L’expérience des hydrocarbures vécue par plusieurs pays dont certains d’Afrique doit être méditée pour ne pas tomber dans les mêmes erreurs et les mêmes travers, comme confier l’exploitation à des compagnies étrangères qui exporteraient la production brute sans aucune valorisation au niveau national et sans réel contrôle sur elles par les Etats souverains. Cette richesse a, malheureusement, profité plus aux compagnies pétrolières qu’aux pays d’origine qui se sont contentés de recevoir des royalties. Le défi est donc, pour les africains, d’exploiter ces ressources et les valoriser au niveau national ou régional avant de les exporter vers d’autres pays.

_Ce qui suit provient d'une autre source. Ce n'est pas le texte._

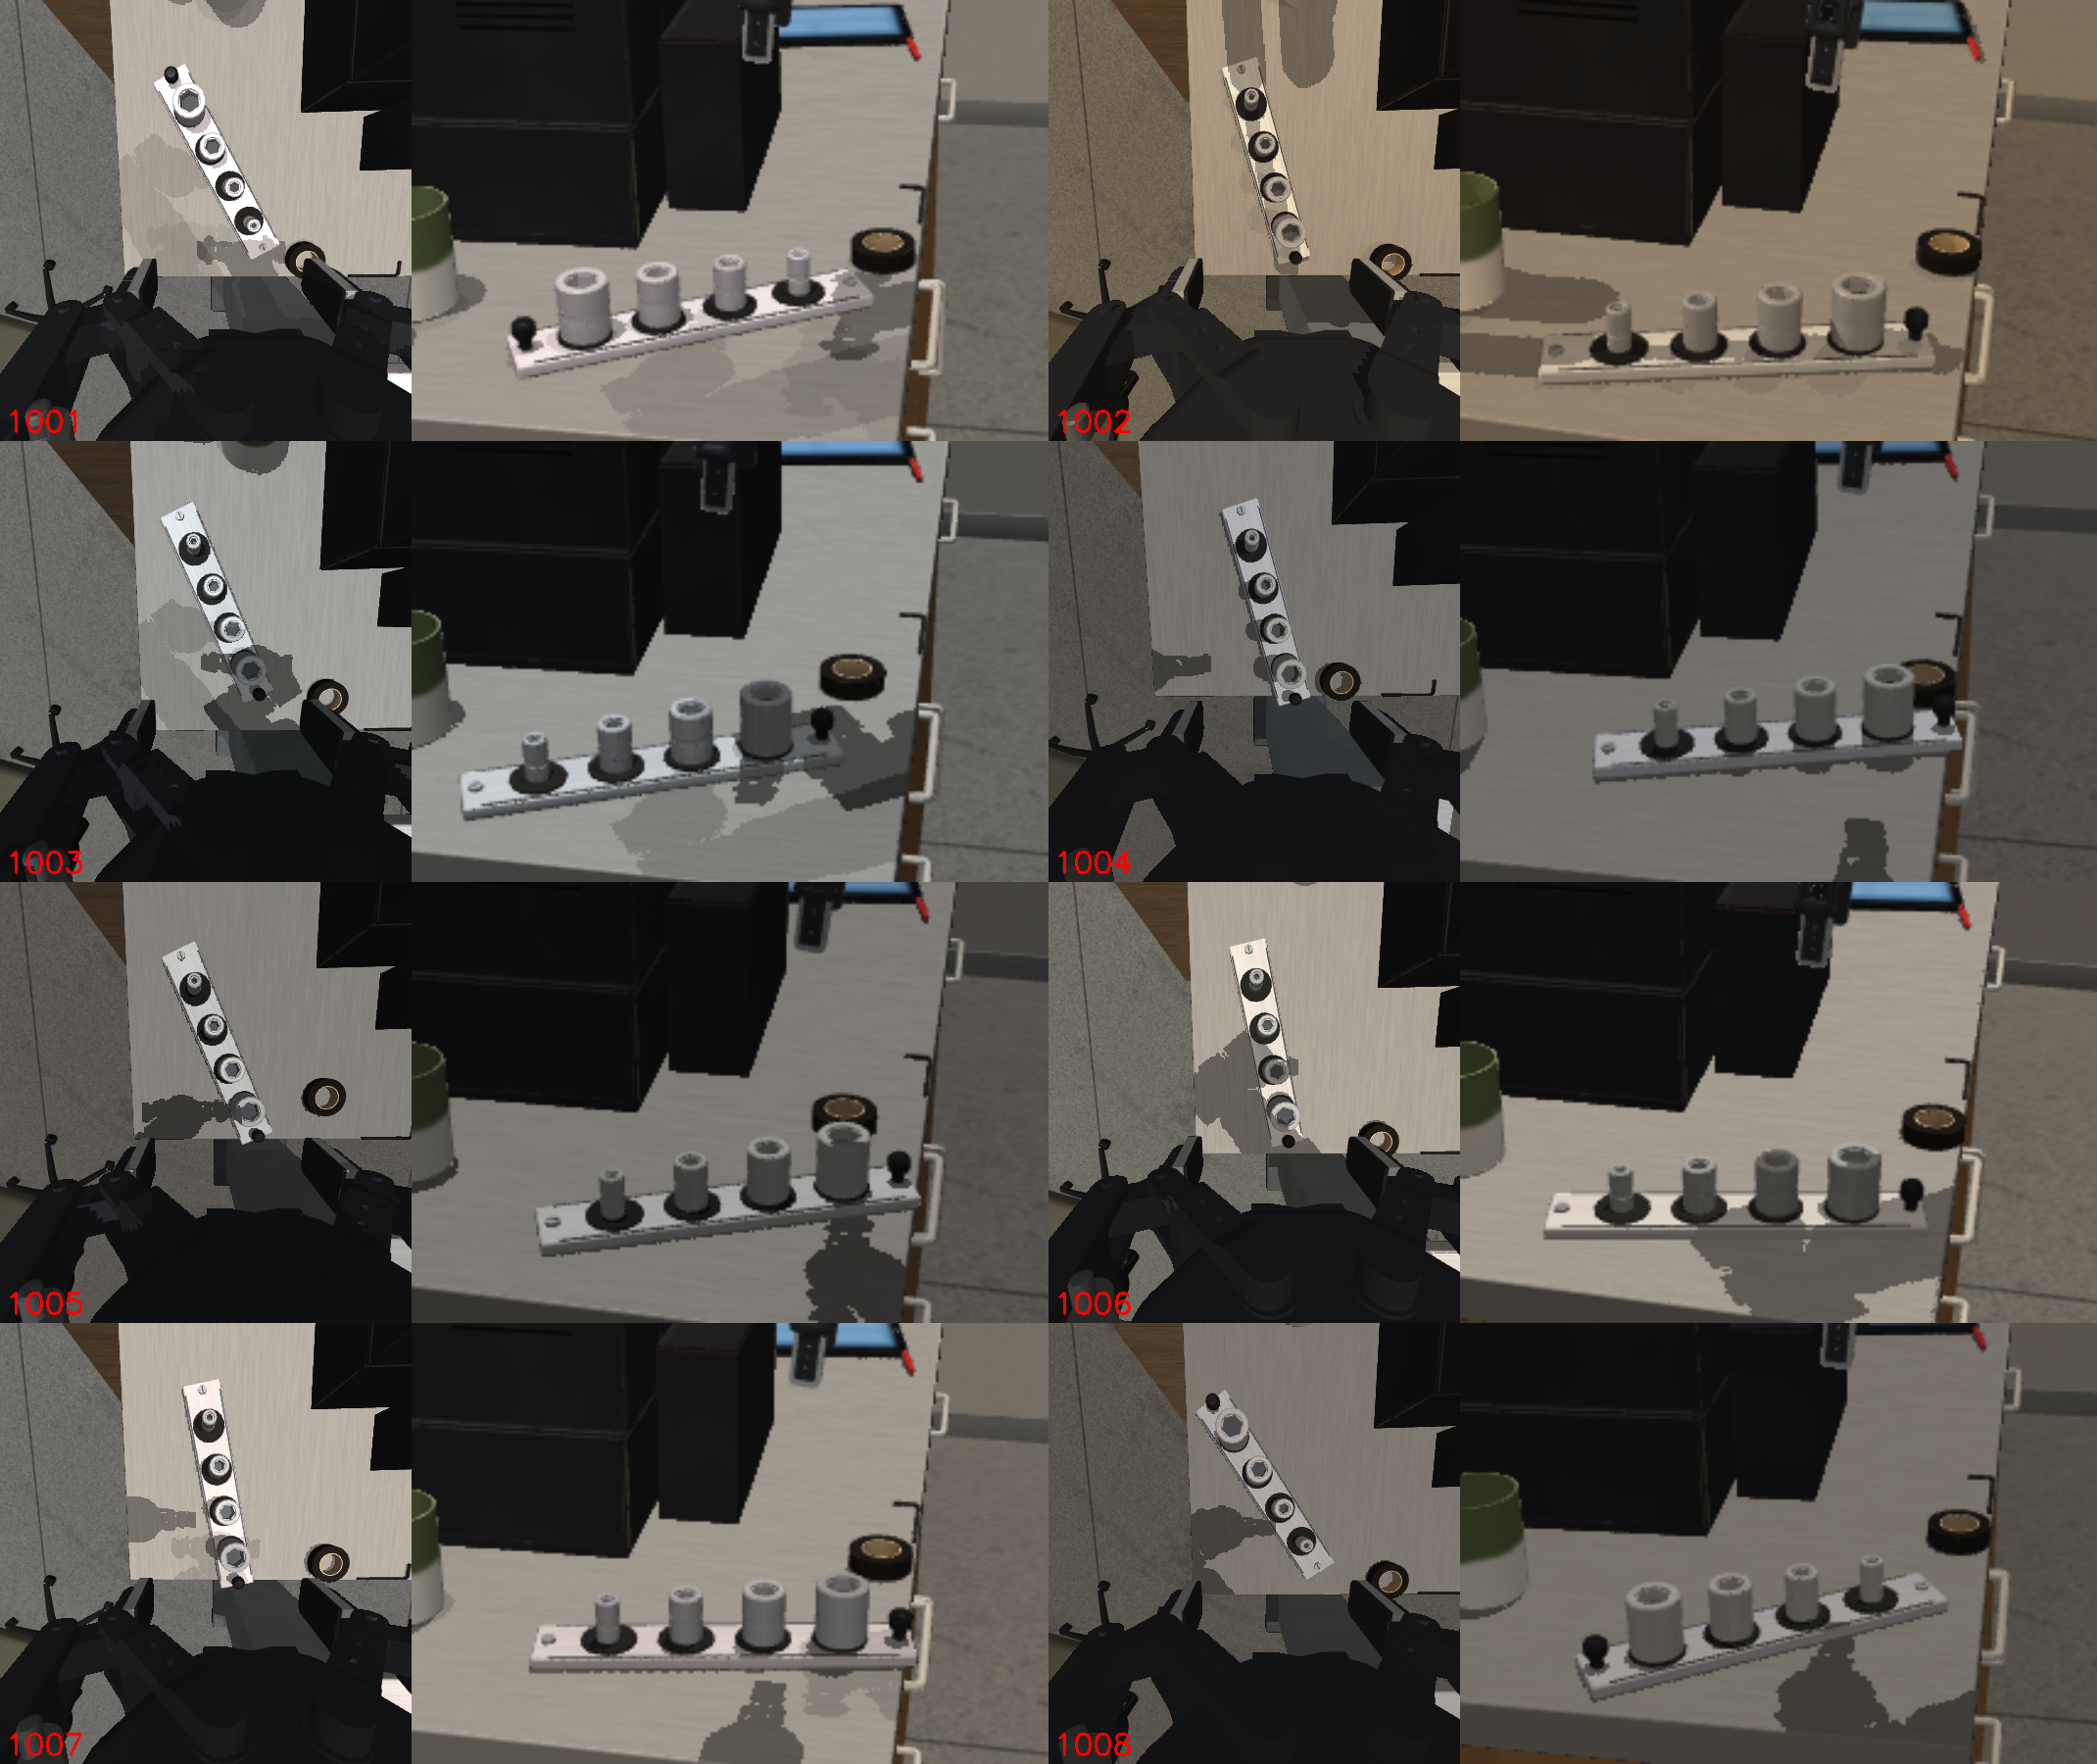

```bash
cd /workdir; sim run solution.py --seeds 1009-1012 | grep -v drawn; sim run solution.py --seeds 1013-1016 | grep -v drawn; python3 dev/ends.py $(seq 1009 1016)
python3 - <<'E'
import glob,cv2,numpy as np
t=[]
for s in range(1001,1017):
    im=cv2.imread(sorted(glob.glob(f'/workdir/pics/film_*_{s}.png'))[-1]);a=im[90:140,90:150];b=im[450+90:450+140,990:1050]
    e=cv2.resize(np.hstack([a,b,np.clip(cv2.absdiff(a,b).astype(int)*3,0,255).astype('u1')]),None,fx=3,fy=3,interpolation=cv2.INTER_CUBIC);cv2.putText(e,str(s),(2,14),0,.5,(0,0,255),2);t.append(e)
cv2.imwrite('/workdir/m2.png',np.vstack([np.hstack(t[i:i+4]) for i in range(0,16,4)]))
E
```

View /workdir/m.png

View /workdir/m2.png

Les pays africains doivent se doter de moyens d’exploration, d’exploitation et de valorisation par des partenariats continentaux ou avec des acteurs extérieurs dans le cadre de contrats équilibrés, sauvegardant la souveraineté des pays sur leurs ressources et sur les fruits qui s’en dégagent. Aujourd’hui, l’Afrique ne dispose pas de ces moyens ou du moins pas tous les moyens nécessaires, tant financiers que techniques et humains. Ce déficit en moyens est encore plus prononcé lorsqu’il s’agit de pays relativement pauvres et de petite taille. La solution est donc dans la coopération intra-africaine. L’UA, instance politique doit se doter d’instruments financiers pour financer les investissements dans les secteurs stratégiques comme les infrastructures, l’énergie et bien entendu les mines. Il y a la BAD, l’Afreximbank qui ont des missions plus générales. La BAD est resté dans son schéma classique d’aide aux pays avec des taux de crédit bonifiés ; alors que l’Afreximbank s’oriente sur le financement du commerce extérieur. Un nouveau mécanisme serait tout indiqué, soit une Banque d’investissement, soit un établissement financier capable de mobiliser des fonds pour financer des opérations d’investissements ou prendre des participations dans ces investissements (un Fonds d’investissement).